The broken fingernails of dirty hands.

Answer: This excerpt has been taken from T.S. Eliot’s poem The Waste Land.

After the First World War, the civilisation became shallow, narrow and selfish. Here the speaker persona says that he “can connect” nothingness with nothingness, because our civilisation is standing upon nothingness, a heap of broken images or fragments like “the broken fingernails of a dirty hand”.

Just as the fingernails when broken are shattered into bits and pieces, the modern world is, thus, fragmented into a heap of broken images or into nothingness.


Burning burning burning burning
 O Lord Thou pluckest me out
Burning.

Answer: This excerpt is taken from T.S. Eliot’s poem The Waste Land.

These lines allude to William Blake’s poem The Tyger, the theme poem of Blake’s Songs of Experience. Moreover, these lines remind us of Lord Buddha’s ‘Fire Sermon’. It describes burning of passion, attachment and suffering. This is a picture if fierceness, death and decay on earth.

Thereafter, lines 2 and 3 in the excerpt allude to Augustine’s Confessions.

Here Eliot suddenly shifts from Buddhism to Christianity.


He who was living is now dead
We who were living are now dying.

Answer: This excerpt has been taken from T.S. Eliot’s poem The Waste Land. These lines occur in the last section of the poem, that is, “What the Thunder Said”.

Here “He” refers to Jesus Christ. He is the One being spoken about in the first line of the excerpt.

We are living in a half-dead state, because, in the wake of World War I, our civilisation has turned hollow, shallow and narrow.

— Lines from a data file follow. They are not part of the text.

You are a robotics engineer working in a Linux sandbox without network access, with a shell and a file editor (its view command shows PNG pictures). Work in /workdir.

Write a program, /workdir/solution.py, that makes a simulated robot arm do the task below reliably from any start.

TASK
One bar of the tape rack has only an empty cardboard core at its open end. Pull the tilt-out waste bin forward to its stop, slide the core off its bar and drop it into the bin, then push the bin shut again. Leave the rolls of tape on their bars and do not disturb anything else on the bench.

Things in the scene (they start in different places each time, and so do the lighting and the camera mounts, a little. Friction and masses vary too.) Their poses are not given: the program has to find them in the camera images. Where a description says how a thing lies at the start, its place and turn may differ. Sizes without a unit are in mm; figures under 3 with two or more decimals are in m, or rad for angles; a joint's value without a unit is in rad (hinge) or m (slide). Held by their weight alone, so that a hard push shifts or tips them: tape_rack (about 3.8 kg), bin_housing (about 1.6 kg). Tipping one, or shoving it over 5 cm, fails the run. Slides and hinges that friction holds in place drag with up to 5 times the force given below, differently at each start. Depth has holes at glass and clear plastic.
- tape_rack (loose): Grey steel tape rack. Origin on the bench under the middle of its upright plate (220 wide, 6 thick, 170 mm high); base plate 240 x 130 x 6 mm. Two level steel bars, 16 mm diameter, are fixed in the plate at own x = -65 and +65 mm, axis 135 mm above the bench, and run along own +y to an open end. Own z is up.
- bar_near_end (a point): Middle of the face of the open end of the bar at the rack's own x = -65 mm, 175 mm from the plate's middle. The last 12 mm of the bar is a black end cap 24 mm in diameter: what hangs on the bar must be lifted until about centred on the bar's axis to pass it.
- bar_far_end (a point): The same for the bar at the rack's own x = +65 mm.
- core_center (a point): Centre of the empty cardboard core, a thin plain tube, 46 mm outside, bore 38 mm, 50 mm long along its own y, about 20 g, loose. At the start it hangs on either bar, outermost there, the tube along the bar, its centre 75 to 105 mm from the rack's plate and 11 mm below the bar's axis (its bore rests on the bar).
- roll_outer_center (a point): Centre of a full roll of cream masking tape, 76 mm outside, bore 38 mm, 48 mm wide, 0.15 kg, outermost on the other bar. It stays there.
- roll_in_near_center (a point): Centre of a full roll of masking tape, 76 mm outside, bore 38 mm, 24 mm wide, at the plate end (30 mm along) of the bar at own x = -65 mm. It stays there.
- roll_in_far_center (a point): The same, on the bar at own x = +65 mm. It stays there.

Herein lies the difference between the ‘living’ Christ who is ‘dead’ and we, the half-dead, mentally broken people.


In this decayed hole among the mountains
In the faint moonlight, the grass is singing
Over the tumbled graves, about the chapel.

Answer: This excerpt has been taken from T.S. Eliot’s poem The Waste Land. These lines occur in the last section of the poem, that is, “What the Thunder Said”.

After the First World War, the world and its civilisation have become narrow, hollow, shallow and selfish. The world is ‘decayed’. However, here the ‘hole among the mountains’ refers to a valley where the ‘faint moonlight’ pours her beams and ‘the grass is singing/ Over the tumbled graves, about the chapel’. It reminds us of Samuel Taylor Coleridge’s “woman wailing for her demon-lover” in his poem Kubla Khan.


These lines have been written in a poetic device by Eliot, and that is Enjambment.